Nessa noite Heitaro foi despertado por um grito agudo.

“Heitaro”, disse sua esposa, “está ficando escuro! O quarto está cheio de rumores. Heitaro, você está aí? Ouça! Eles estão abatendo o salgueiro. Veja como sua sombra treme à luz da lua. Eu sou a alma do salgueiro! Os aldeões estão me matando, me cortando, me fazendo em pedaços! Querido Heitaro, como dói, como dói!”

“Salgueiro, minha esposa adorada, minha esposa salgueiro””, soluçava Heitaro.

“Esposo”, disse Higo, num fio de voz, com seu rosto agonizante bem junto ao dele, “eu estou partindo. Porém, um amor como o nosso não morre aos golpes dos machados, por mais fortes que sejam. Esperarei por Chiyodo e por você! Meu corpo está se quebrando! Meus cabelos estão se espalhando por todos os lados!”

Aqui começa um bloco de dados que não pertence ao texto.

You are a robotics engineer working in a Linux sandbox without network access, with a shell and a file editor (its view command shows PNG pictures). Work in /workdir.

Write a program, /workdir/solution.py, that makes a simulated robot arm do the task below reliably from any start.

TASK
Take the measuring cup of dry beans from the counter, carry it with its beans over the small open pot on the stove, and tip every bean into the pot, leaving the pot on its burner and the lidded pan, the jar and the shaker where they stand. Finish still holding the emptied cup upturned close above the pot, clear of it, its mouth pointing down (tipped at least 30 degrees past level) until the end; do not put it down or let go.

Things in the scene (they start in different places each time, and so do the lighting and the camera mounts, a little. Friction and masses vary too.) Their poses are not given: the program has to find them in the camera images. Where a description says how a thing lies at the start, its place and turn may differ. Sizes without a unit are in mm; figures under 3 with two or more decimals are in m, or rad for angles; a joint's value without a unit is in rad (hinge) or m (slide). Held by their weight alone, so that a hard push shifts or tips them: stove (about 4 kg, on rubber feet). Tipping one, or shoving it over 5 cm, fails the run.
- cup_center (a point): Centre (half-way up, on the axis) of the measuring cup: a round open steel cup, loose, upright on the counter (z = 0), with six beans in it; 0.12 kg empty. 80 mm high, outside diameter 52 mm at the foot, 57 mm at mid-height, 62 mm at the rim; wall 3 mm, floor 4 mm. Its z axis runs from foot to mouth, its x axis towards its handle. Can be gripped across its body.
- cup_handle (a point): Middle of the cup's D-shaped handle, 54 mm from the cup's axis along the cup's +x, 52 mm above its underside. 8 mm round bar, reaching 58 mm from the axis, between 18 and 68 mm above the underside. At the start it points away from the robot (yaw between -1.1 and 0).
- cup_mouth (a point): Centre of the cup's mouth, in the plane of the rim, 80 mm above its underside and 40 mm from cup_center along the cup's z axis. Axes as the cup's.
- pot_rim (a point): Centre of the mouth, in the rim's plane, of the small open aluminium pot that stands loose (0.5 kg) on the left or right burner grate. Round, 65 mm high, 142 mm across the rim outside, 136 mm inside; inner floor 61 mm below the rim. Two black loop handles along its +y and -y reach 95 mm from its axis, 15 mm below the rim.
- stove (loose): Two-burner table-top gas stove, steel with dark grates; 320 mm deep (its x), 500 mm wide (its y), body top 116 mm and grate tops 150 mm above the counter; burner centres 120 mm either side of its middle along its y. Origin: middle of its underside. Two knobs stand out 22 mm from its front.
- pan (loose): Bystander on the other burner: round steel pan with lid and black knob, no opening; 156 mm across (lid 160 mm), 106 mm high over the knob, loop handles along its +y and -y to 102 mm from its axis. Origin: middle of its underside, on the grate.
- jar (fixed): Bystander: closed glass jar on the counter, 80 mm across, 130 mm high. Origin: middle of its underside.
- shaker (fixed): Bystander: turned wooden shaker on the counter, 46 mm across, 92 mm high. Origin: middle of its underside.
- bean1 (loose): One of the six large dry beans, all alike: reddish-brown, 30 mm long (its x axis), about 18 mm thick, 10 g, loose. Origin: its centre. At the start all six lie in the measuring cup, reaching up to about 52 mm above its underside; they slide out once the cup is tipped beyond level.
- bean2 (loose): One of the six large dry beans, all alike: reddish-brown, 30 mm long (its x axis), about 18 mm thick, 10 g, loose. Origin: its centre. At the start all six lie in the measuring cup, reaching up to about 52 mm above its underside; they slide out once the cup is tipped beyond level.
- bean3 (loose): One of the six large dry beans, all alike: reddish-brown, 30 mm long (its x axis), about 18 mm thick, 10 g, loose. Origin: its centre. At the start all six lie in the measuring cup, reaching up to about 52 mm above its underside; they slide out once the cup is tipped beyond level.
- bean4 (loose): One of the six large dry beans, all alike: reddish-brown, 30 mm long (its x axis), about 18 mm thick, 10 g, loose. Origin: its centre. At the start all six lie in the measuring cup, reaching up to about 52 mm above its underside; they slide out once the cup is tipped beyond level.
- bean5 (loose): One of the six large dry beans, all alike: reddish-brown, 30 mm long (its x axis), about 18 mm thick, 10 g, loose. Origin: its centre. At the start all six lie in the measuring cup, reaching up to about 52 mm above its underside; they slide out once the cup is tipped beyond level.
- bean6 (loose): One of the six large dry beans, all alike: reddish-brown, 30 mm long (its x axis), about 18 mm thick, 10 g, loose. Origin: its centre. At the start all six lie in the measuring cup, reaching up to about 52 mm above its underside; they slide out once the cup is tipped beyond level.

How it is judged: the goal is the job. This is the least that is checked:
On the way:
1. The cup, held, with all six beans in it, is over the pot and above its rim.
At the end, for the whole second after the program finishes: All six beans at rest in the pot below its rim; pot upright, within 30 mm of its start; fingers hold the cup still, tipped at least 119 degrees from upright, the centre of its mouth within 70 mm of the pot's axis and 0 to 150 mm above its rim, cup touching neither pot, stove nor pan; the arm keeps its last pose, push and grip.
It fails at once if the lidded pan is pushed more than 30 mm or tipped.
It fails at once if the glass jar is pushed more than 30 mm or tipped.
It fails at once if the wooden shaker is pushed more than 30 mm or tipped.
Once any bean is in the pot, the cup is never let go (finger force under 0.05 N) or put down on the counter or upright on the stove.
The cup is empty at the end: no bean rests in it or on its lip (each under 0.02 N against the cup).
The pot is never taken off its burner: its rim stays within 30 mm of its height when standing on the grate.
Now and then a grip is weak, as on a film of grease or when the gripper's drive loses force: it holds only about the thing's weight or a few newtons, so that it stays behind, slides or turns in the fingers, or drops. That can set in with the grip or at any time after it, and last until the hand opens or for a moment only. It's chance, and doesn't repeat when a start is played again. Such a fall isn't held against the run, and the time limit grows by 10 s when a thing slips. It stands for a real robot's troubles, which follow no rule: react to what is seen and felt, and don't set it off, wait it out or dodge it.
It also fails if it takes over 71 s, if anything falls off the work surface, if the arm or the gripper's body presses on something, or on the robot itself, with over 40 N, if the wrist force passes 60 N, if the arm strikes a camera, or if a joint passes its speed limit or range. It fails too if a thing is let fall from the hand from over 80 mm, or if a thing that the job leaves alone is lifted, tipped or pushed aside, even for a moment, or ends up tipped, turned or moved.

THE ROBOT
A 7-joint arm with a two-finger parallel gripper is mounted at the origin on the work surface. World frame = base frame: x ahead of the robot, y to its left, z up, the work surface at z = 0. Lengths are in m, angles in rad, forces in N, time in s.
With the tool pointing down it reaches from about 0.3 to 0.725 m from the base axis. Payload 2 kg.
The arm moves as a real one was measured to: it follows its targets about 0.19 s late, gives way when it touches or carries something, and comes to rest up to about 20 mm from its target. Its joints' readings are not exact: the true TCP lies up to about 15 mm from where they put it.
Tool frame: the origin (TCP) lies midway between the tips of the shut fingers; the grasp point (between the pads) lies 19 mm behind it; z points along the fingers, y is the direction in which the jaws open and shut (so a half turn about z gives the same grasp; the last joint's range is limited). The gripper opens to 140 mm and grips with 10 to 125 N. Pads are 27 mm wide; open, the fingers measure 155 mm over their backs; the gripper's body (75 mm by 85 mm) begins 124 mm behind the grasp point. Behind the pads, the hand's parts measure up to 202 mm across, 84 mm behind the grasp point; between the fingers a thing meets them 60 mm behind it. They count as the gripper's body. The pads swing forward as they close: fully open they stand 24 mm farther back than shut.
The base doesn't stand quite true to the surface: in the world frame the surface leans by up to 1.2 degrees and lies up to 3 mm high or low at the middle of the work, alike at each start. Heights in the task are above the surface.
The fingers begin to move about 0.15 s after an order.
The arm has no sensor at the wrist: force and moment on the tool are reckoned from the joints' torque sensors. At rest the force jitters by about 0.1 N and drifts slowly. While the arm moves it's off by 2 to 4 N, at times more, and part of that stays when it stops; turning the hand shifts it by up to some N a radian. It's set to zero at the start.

Ouviu-se, vindo de fora, um tremendo estrondo. O grande salgueiro jazia por terra. A esposa salgueiro acabava de morrer!

 


Mitos e lendas japonesas

 

O salgueiro

Na China era símbolo da imortalidade porque cresce ainda que seja plantada ao contrário. Ainda hoje, na China, decoram-se as portas das casas com folhas de salgueiro, durante o solstício de verão. Para alcançar a imortalidade os ataúdes cobriam-se de folhas de salgueiro. Ainda hoje, nas cerimônias fúnebres, o ataúde vai acompanhado de um ramo de salgueiro com bandeirinhas penduradas. Chama-se Lieu-tsing, ou bandeira de salgueiro.

No Japão o salgueiro também apresenta a mesma simbologia e aparece em inúmeras pinturas.

Nessa lenda japonesa o salgueiro representa o amor eterno, a ligação espiritual que prossegue mesmo depois da morte.